But as the brain grows by knowledge,
so the heart is made larger by loving; and Elizabeth
was rich and happy in the treasures she had garnered.
The past no prayer could bring back; the future she
counted not; but she enjoyed in every hour the blessing
they brought her. The voyage across the ocean
was delightful; she found young hearts to counsel,
and aged ones to change experiences with. Every
one desired to talk to her, and counted it a favor
to sit or to walk by her side. So beautiful is
true piety; so lovely is the soul that comes into daily
life fresh from the presence of the Deity.
She had left Texas in May; she arrived
at Hallam in June. And how beautiful the dear
old place was! But Martha had gone to her reward
two years previously, and Elizabeth missed her.
She had lived to be eighty-eight years old, and had
not so much died as fallen asleep. She had never
left the hall, but, as long as she was able, had taken
charge of all its treasures and of every thing concerning
the children. Even when confined to her room,
they had come to her with their troubles and their
joys, and her fingers were busy for them unto the
last day.
Yet no one missed Martha as Elizabeth
missed her. With Martha she talked on subjects
she mentioned to no one else. They had confidences
no others could share. It seemed as if the last
link which bound her to her youth was broken.

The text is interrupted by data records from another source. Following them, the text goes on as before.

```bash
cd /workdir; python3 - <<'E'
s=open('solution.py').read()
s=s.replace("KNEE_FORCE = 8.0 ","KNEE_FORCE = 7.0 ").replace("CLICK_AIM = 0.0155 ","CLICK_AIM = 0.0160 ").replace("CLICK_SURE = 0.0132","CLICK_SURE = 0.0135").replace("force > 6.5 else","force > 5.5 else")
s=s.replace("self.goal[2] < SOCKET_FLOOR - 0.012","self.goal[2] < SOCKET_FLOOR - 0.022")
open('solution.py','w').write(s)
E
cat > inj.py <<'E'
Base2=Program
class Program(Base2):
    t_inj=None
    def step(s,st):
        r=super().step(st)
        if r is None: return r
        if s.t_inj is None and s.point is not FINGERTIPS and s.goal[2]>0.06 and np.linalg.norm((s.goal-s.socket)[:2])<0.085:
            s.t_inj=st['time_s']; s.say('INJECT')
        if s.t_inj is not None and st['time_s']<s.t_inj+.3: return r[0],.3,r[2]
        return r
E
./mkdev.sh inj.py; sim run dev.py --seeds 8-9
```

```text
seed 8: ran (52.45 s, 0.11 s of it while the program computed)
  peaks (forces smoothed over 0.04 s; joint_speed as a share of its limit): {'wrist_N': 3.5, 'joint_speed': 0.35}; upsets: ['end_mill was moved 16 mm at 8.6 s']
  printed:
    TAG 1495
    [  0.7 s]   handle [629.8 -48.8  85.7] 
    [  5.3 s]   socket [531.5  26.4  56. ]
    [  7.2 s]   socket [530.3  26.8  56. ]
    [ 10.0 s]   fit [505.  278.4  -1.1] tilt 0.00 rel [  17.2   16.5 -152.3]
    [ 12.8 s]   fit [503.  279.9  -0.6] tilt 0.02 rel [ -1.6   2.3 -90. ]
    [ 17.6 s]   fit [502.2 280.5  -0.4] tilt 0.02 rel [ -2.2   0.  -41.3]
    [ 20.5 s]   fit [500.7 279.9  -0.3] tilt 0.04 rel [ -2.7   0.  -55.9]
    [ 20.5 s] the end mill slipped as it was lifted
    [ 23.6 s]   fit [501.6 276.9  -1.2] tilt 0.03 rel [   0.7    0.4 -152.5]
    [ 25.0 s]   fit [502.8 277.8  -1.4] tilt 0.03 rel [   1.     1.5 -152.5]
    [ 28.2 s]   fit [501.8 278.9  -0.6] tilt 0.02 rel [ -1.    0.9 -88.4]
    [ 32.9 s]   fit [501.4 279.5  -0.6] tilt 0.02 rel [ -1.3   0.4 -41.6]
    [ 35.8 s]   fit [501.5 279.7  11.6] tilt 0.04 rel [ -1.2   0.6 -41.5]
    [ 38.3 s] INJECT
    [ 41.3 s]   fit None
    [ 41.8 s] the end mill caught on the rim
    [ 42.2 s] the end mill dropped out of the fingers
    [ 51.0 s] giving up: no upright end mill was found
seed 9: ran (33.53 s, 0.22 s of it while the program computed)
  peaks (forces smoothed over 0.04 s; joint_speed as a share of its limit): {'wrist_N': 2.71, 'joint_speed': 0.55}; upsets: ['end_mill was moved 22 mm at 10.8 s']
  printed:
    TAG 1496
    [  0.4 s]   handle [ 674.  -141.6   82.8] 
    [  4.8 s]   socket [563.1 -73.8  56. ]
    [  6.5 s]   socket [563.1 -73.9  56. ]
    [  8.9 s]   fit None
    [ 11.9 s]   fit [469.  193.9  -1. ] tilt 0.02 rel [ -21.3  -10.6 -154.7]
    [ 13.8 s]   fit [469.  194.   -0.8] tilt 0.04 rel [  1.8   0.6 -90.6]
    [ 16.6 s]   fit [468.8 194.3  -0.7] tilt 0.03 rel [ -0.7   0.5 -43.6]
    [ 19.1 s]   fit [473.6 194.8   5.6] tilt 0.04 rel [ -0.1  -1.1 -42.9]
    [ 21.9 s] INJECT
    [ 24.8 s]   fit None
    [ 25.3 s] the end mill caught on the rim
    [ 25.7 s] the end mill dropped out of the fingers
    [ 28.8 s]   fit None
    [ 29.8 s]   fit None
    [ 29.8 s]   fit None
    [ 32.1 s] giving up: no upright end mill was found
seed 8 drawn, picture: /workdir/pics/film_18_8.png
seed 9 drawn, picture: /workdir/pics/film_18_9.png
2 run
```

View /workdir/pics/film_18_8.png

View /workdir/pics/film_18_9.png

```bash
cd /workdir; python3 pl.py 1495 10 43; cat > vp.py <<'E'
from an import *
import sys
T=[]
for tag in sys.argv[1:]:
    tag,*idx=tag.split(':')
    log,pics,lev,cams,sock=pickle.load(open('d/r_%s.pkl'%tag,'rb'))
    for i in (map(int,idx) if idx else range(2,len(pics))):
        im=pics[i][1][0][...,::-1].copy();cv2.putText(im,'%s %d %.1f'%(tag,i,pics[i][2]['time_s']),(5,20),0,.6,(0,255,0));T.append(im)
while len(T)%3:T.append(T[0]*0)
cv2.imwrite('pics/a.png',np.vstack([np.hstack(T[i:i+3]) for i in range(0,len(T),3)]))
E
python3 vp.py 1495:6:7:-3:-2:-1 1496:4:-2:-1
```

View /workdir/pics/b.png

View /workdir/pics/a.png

But one morning, as her daughter was slowly driving
her through Hallam village, she saw an old man who
had been very pleasantly linked with the by-gone years,
and she said, “That is a very dear friend, I
must speak to him, Bessie.”
He was a slight old man, with thin
hair white as wool falling on his shoulders, and a
face full of calm contemplation. “Mr. North,”
said Elizabeth, tremulously, “do you remember
me?”
He removed his hat, and looked attentively
in the face bending toward him. Then, with a
smile, “Ah, yes, I remember Miss Hallam.
God is good to let me see you again. I am very
glad, indeed.”
“You must come to the hall with
me, if you can; I have a great deal to say to you.”
And thus it happened that after this
meeting Bessie frequently stopped for him in the village,
and that gradually he spent more and more time at
the hall. There he always occupied the large room
called the “Chamber of Peace,” hallowed
by the memory of the apostle of his faith.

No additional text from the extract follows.